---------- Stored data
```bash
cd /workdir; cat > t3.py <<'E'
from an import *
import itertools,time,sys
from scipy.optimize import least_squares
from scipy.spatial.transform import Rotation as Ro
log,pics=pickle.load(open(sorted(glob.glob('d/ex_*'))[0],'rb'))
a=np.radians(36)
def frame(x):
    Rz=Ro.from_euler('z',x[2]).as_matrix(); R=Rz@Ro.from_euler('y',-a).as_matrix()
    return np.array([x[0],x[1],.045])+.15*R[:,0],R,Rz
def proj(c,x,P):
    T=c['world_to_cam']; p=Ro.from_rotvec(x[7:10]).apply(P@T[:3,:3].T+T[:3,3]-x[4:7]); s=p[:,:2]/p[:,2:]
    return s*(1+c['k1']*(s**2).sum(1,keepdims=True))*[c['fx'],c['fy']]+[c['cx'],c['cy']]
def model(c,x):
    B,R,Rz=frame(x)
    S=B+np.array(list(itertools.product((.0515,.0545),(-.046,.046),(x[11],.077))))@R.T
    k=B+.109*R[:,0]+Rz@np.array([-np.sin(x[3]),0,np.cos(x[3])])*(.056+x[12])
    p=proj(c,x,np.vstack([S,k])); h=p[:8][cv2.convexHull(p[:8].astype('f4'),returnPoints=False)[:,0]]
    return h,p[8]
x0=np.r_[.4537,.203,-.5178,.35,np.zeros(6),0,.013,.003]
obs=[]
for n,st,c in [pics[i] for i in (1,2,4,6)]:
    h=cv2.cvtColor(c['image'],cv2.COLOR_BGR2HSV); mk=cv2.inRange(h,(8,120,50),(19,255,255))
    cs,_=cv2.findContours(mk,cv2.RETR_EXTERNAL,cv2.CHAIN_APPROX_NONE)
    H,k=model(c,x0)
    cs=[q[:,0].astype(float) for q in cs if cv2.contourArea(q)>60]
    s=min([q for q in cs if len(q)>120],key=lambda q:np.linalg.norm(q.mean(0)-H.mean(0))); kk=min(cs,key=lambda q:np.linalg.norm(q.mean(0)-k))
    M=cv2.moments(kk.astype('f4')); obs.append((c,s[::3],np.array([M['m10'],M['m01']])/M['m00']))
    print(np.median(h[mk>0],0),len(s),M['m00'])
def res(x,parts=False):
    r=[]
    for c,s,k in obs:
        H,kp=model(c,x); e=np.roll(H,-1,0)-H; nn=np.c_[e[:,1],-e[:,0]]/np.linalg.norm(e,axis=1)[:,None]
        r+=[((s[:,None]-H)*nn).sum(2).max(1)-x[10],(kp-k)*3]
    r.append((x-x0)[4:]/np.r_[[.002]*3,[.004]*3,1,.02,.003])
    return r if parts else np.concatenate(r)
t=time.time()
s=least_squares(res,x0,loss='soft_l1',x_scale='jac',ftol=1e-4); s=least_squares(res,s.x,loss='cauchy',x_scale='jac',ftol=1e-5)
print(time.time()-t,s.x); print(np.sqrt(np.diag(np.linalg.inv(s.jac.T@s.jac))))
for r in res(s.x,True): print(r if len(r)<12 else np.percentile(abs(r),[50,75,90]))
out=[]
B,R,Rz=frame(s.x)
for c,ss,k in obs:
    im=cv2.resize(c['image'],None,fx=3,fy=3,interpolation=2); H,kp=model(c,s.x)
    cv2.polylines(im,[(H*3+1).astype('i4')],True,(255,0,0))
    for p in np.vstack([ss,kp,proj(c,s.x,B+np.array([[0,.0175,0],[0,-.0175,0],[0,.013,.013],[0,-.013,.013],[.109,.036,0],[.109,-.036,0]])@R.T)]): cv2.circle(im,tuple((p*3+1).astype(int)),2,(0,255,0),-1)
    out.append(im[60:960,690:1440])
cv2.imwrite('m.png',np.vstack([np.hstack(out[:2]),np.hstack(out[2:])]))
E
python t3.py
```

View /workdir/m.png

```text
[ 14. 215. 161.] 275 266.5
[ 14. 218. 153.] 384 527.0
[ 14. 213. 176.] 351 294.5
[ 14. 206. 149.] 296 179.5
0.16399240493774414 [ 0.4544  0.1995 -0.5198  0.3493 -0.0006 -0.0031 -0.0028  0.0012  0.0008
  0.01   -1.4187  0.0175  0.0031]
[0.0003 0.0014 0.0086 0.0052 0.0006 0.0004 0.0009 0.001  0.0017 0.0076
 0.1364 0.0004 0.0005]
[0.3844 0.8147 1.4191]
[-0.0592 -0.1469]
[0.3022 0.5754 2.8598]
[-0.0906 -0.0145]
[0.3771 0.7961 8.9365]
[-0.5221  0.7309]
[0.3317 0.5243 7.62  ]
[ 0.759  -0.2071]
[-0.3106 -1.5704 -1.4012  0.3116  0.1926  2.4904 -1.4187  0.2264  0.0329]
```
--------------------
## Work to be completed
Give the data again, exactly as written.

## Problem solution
```bash
cd /workdir; cat > t3.py <<'E'
from an import *
import itertools,time,sys
from scipy.optimize import least_squares
from scipy.spatial.transform import Rotation as Ro
log,pics=pickle.load(open(sorted(glob.glob('d/ex_*'))[0],'rb'))
a=np.radians(36)
def frame(x):
    Rz=Ro.from_euler('z',x[2]).as_matrix(); R=Rz@Ro.from_euler('y',-a).as_matrix()
    return np.array([x[0],x[1],.045])+.15*R[:,0],R,Rz
def proj(c,x,P):
    T=c['world_to_cam']; p=Ro.from_rotvec(x[7:10]).apply(P@T[:3,:3].T+T[:3,3]-x[4:7]); s=p[:,:2]/p[:,2:]
    return s*(1+c['k1']*(s**2).sum(1,keepdims=True))*[c['fx'],c['fy']]+[c['cx'],c['cy']]
def model(c,x):
    B,R,Rz=frame(x)
    S=B+np.array(list(itertools.product((.0515,.0545),(-.046,.046),(x[11],.077))))@R.T
    k=B+.109*R[:,0]+Rz@np.array([-np.sin(x[3]),0,np.cos(x[3])])*(.056+x[12])
    p=proj(c,x,np.vstack([S,k])); h=p[:8][cv2.convexHull(p[:8].astype('f4'),returnPoints=False)[:,0]]
    return h,p[8]
x0=np.r_[.4537,.203,-.5178,.35,np.zeros(6),0,.013,.003]
obs=[]
for n,st,c in [pics[i] for i in (1,2,4,6)]:
    h=cv2.cvtColor(c['image'],cv2.COLOR_BGR2HSV); mk=cv2.inRange(h,(8,120,50),(19,255,255))
    cs,_=cv2.findContours(mk,cv2.RETR_EXTERNAL,cv2.CHAIN_APPROX_NONE)
    H,k=model(c,x0)
    cs=[q[:,0].astype(float) for q in cs if cv2.contourArea(q)>60]
    s=min([q for q in cs if len(q)>120],key=lambda q:np.linalg.norm(q.mean(0)-H.mean(0))); kk=min(cs,key=lambda q:np.linalg.norm(q.mean(0)-k))
    M=cv2.moments(kk.astype('f4')); obs.append((c,s[::3],np.array([M['m10'],M['m01']])/M['m00']))
    print(np.median(h[mk>0],0),len(s),M['m00'])
def res(x,parts=False):
    r=[]
    for c,s,k in obs:
        H,kp=model(c,x); e=np.roll(H,-1,0)-H; nn=np.c_[e[:,1],-e[:,0]]/np.linalg.norm(e,axis=1)[:,None]
        r+=[((s[:,None]-H)*nn).sum(2).max(1)-x[10],(kp-k)*3]
    r.append((x-x0)[4:]/np.r_[[.002]*3,[.004]*3,1,.02,.003])
    return r if parts else np.concatenate(r)
t=time.time()
s=least_squares(res,x0,loss='soft_l1',x_scale='jac',ftol=1e-4); s=least_squares(res,s.x,loss='cauchy',x_scale='jac',ftol=1e-5)
print(time.time()-t,s.x); print(np.sqrt(np.diag(np.linalg.inv(s.jac.T@s.jac))))
for r in res(s.x,True): print(r if len(r)<12 else np.percentile(abs(r),[50,75,90]))
out=[]
B,R,Rz=frame(s.x)
for c,ss,k in obs:
    im=cv2.resize(c['image'],None,fx=3,fy=3,interpolation=2); H,kp=model(c,s.x)
    cv2.polylines(im,[(H*3+1).astype('i4')],True,(255,0,0))
    for p in np.vstack([ss,kp,proj(c,s.x,B+np.array([[0,.0175,0],[0,-.0175,0],[0,.013,.013],[0,-.013,.013],[.109,.036,0],[.109,-.036,0]])@R.T)]): cv2.circle(im,tuple((p*3+1).astype(int)),2,(0,255,0),-1)
    out.append(im[60:960,690:1440])
cv2.imwrite('m.png',np.vstack([np.hstack(out[:2]),np.hstack(out[2:])]))
E
python t3.py
```

View /workdir/m.png

```text
[ 14. 215. 161.] 275 266.5
[ 14. 218. 153.] 384 527.0
[ 14. 213. 176.] 351 294.5
[ 14. 206. 149.] 296 179.5
0.16399240493774414 [ 0.4544  0.1995 -0.5198  0.3493 -0.0006 -0.0031 -0.0028  0.0012  0.0008
  0.01   -1.4187  0.0175  0.0031]
[0.0003 0.0014 0.0086 0.0052 0.0006 0.0004 0.0009 0.001  0.0017 0.0076
 0.1364 0.0004 0.0005]
[0.3844 0.8147 1.4191]
[-0.0592 -0.1469]
[0.3022 0.5754 2.8598]
[-0.0906 -0.0145]
[0.3771 0.7961 8.9365]
[-0.5221  0.7309]
[0.3317 0.5243 7.62  ]
[ 0.759  -0.2071]
[-0.3106 -1.5704 -1.4012  0.3116  0.1926  2.4904 -1.4187  0.2264  0.0329]
```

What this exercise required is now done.